A better way to handle maven plugin configuration
When times were simple
Celerio the code generation engine behind springfuse.com is a maven plugin.
It can be configured extensively via xml.
Only a small subset can be configured directly in maven relying on mojo's source level annotations described here.
You can get variables directly like this :
/**
* jdbc user
* @parameter expression="${jdbc.user}"
* @parameter required
*/
protected String jdbcUser;
Or relying on simple nested structures like this :
/**
* list of enabled modules
* @parameter
*/
protected String[] enabledModules = new String[0];
So you could configure your plugin like that
<plugin>
<groupId>sample.plugin</groupId>
<artifactId>maven-hello-plugin</artifactId>
<version>1.0-SNAPSHOT</version>
<configuration>
<jdbcUser>me</jdbcUser>
<enabledModules>
<enabledModule>module1</enabledModule>
<enabledModule>module2</enabledModule>
</enabledModules>
</configuration>
</plugin>
When we first wrote the maven plugin we were happy and life was simple.
When the storm came
But in fact it was a pain, because of the limitation of the maven plugin configuration mapping support we had 2 representations of our configuration, one for the maven plugin, and the other one for the xml file backed by an XSD. Therefore it meant for us to merge manually both configuration, duplication of code was involved, documentation was a pain, twice the testing, and worst : questions from our customers.
Weather is changing
While navigating in the maven xsd I stumbled on the plugin configuration tag definition which is
<xs:element name="configuration" minOccurs="0">
<xs:annotation>
<xs:documentation source="version">0.0.0+</xs:documentation>
</xs:annotation>
<xs:complexType>
<xs:sequence>
<xs:any minOccurs="0" maxOccurs="unbounded" processContents="skip"/>
</xs:sequence>
</xs:complexType>
</xs:element>
Notice the processContents="skip". I never paid attention to it but when you set your maven plugin configuration it is not known by the maven xsd therefore it makes perfect sense to skip the maven.xsd validation of the enclosed xml tags ... and let maven's magic appear.
<plugin>
<groupId>sample.plugin</groupId>
<artifactId>maven-hello-plugin</artifactId>
<version>1.0-SNAPSHOT</version>
<configuration>
<jdbcUser>me</jdbcUser> <!-- not part of maven xsd -->
<enabledModules> <!-- not part of maven xsd -->
<enabledModule>module1</enabledModule> <!-- still not part of maven xsd -->
<enabledModule>module2</enabledModule> <!-- and your editor does not complain -->
</enabledModules>
</configuration>
</plugin>
This made me realize that maven must handle the content of the tag as plain xml string or some kind of DOM. Of course, how could it be otherwise? And if there was a way of getting from the plugin the xml, I could use it too and sent it to our configuration service!
And the sun shines again
I fired Eclipse and went on navigating in maven source code to find code related to configuration.

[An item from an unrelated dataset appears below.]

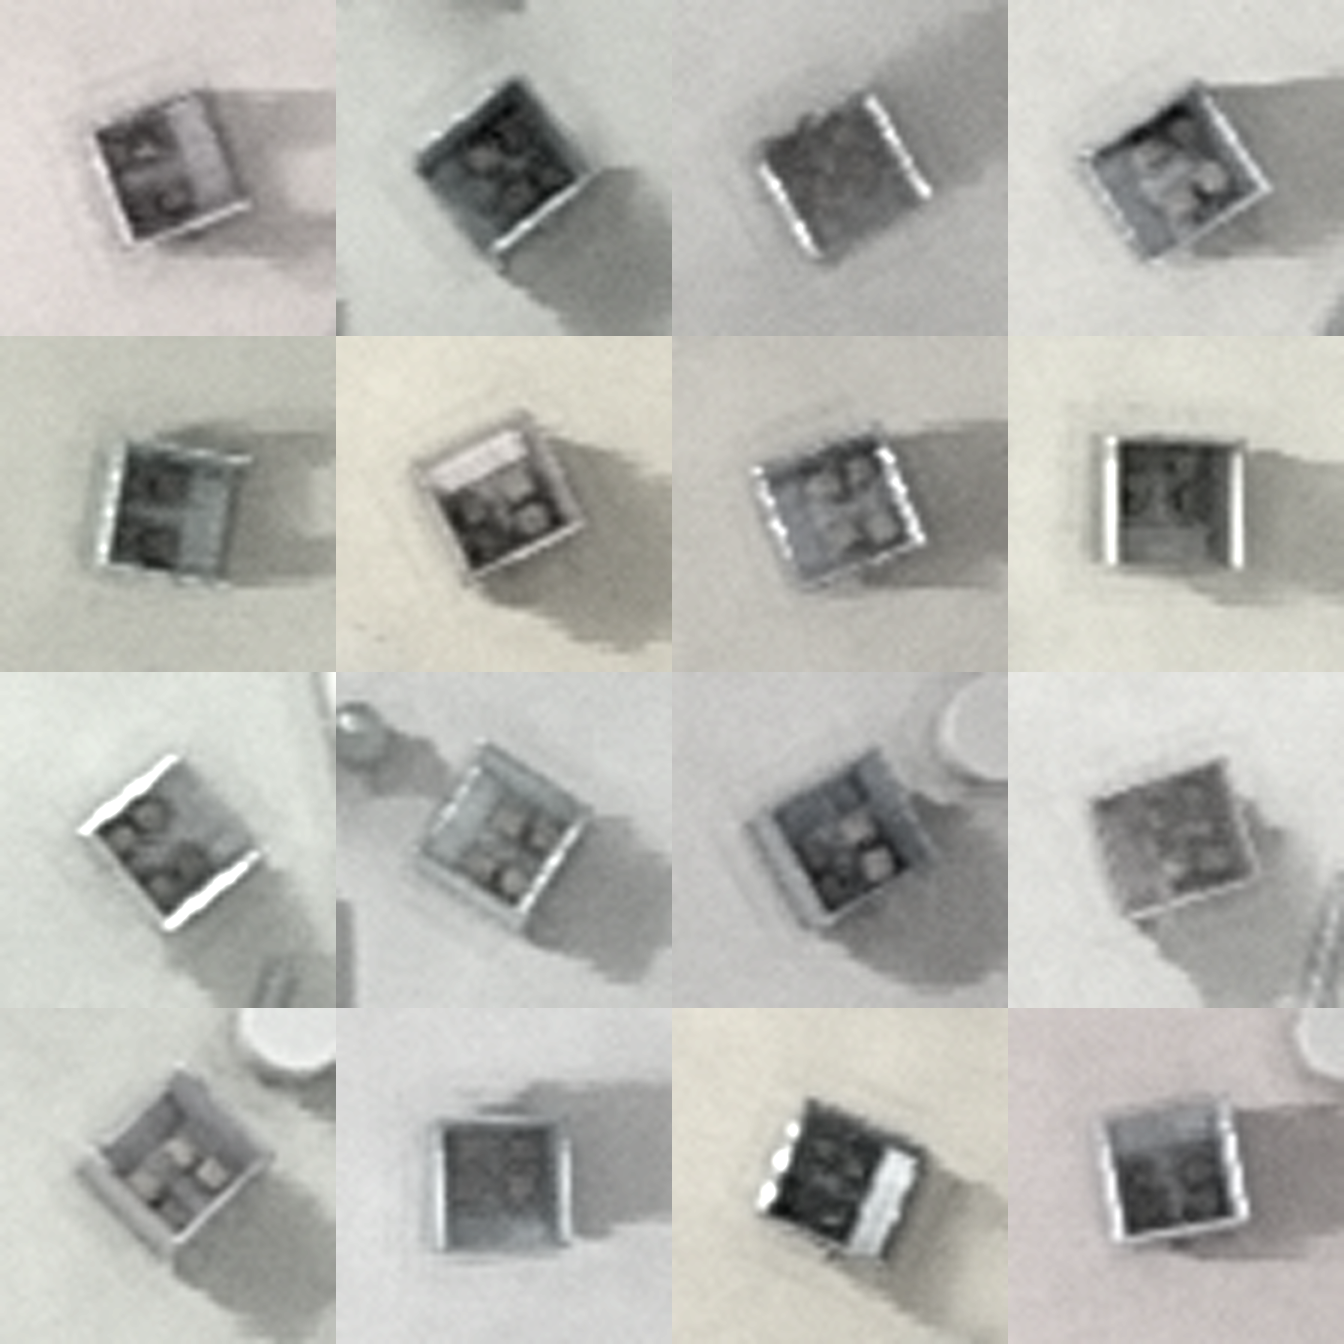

It was not long before I found http://maven.apache.org/ref/2.0.8/maven-model/apidocs/org/apache/maven/model/Plugin.html
/**
* Get The configuration as DOM object.
*/
public Object getConfiguration() {
...
}
... I was on the right track. Turns out this Object is an Xpp3Dom object http://plexus.codehaus.org/plexus-utils/apidocs/org/codehaus/plexus/util/xml/class-use/Xpp3Dom.html And the good story is that its toString method returns directly the DOM as a String xml representaton. Perfect, I could give that to my configuration service, and voilĂ .
Back to cloudy times
The maven plugins typically extends the AbstractMojo to get facilities. But you cannot get the desired plugin instance directly! Yes that's really strange. Turns out, I found the solution here There must some way to get it more easily, maybe by implementing some interface or what not. But I could stop there with maven as I had what I wanted.
And the XSD sun shines again
Adding our xsd in the pom project header
<project xmlns="http://maven.apache.org/POM/4.0.0"
xmlns:celerio="http://www.jaxio.com/schema/celerio"
xmlns:xsi="http://www.w3.org/2001/XMLSchema-instance"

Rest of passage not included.